Como podia eu deixar de admirar Ronaldo, quando ele, o que vem dizer, é que quer continuar a jogar futebol a um alto nível, porque tem paixão pelo futebol, porque ama aquilo que faz? É que admiro também o grande cirurgião que continua a ser feliz porque gosta de salvar vidas com a cirurgia, quando podia estar de papo para o ar a gozar a reforma; como admiro o pintor que continua a pintar, não por dinheiro, mas por paixão pela arte de pintar!

Eu próprio, modesto advogado há 50 anos, ainda por cima desiludido com a Justiça, podia viver sem advogar, mas quero manter-me activo e não quero ser o homem mais rico do cemitério!...

Quando foste condecorado pelo Presidente Cavaco Silva - e fui por este convidado para assistir à cerimónia - tive a oportunidade de te dizer na presença dele que aquilo que mais admirava na tua personalidade era o teu amor à família e a paixão que sentias pelo futebol. Esta paixão sente-se em cada momento do jogo e quando falas de futebol e das tuas ambições. O amor à família vê-se por aquilo que é público, e por aquilo que eu próprio vi: estava na Madeira, e no mesmo hotel que tu, quando do falecimento do teu pai. Assisti, pois, a um dos piores momentos da tua vida, como disseste na entrevista, em que atiraste cá para fora o que sentiste e o que sentes, e que alguns não merecem saber, porque só dizem o politicamente correcto, segundo eles.

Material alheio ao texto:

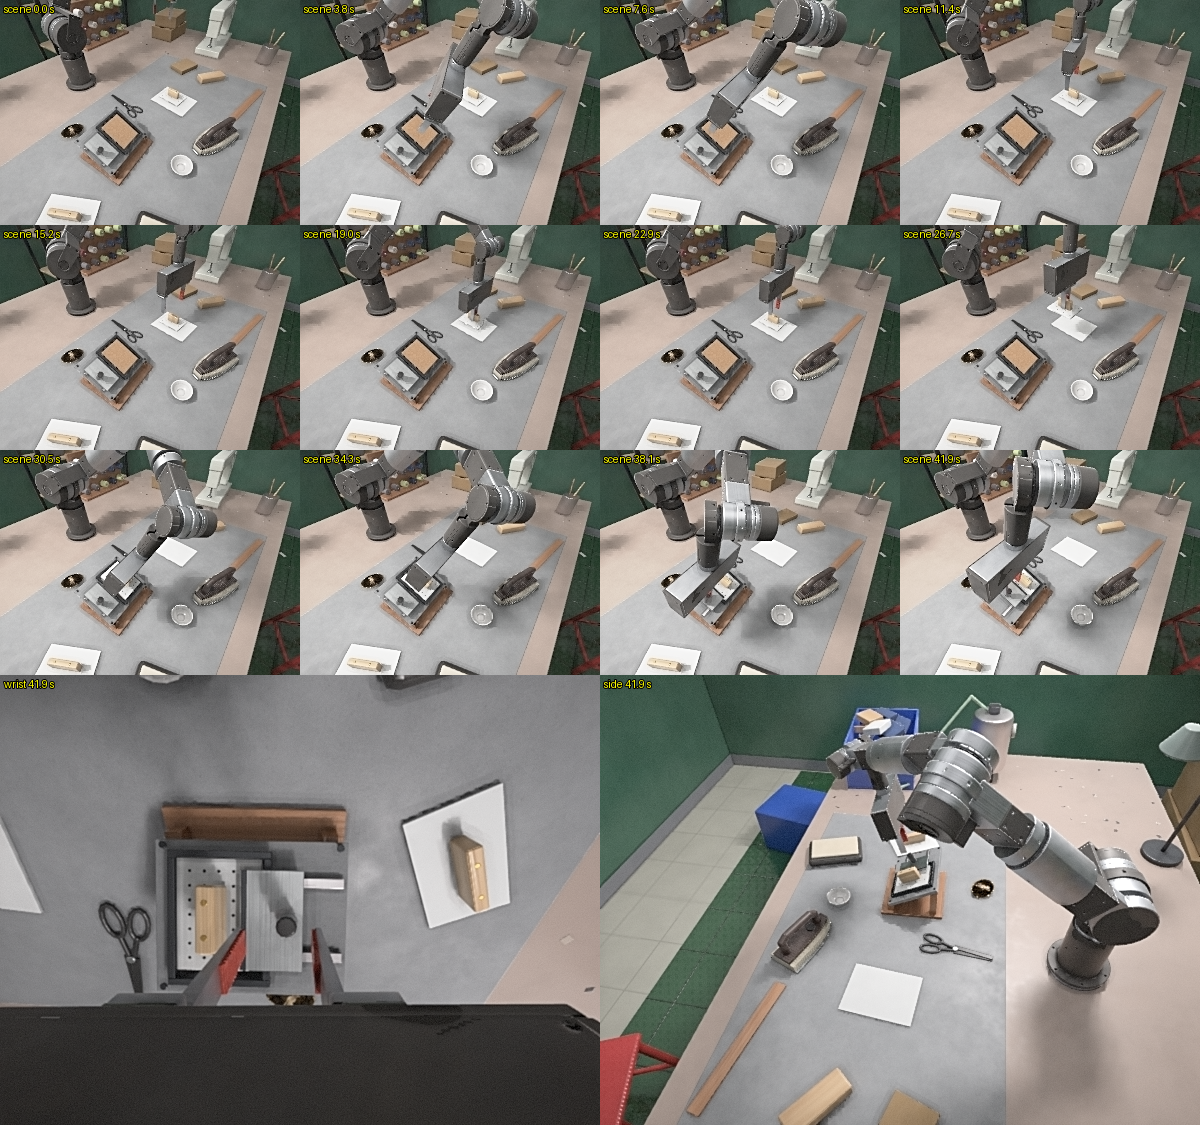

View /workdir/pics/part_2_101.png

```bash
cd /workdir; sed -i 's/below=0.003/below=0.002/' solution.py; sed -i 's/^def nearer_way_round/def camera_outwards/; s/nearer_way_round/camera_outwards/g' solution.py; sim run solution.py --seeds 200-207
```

Obrigado, Ronaldo! Não pelas alegrias que me deste, mas pela tua entrega e paixão àquilo que mais gostas de fazer, por dizeres aquilo que sentes, sem olhar aos momentos dos outros, mas sim aos teus momentos, e com a liberdade de expressão, que alguns querem para si, mas não para os outros.

E não ligues àqueles que nem sequer são ingratos, porque não passam de videirinhos que chupam em qualquer teta e se acomodam a todas as circunstâncias, apoiando e incensando os que vão na subida e logo batem os calcanhares quando acham que estão na descida. São como certos políticos que vivem de joelhos perante os seus chefes e pouco depois de os verem sair do poder já não lhe sabem do rasto e nem se lembram do nome.

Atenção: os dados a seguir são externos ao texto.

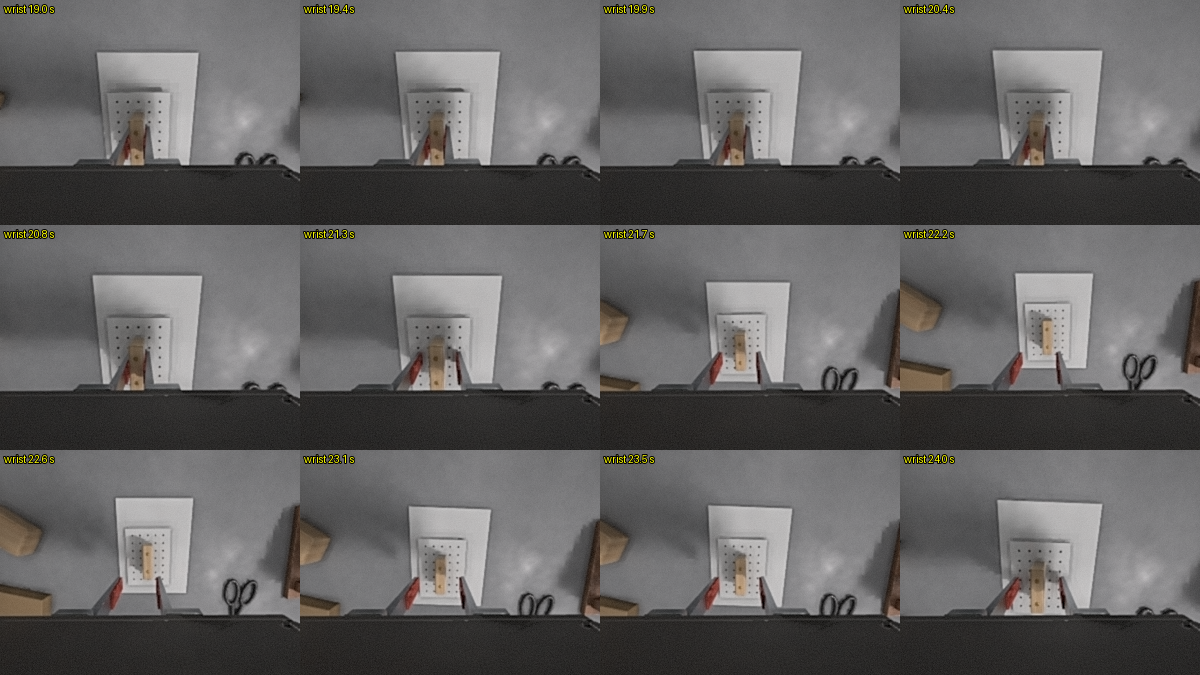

E mais, Cristiano: perdoa àqueles que te querem pôr termo à carreira, chegando ao ponto de dizerem que és passado, quando tu és passado, presente e o futuro que lhes dás a audiência que lhes põe o prato na mesa.

Por outro lado, temos de ter alguma compreensão, porque, seguramente, não dormem tranquilos só de pensar na possibilidade de, no futuro, voltares ao Sporting. O problema deles não é o teu passado, nem mesmo o teu presente. O tormento deles é o teu futuro!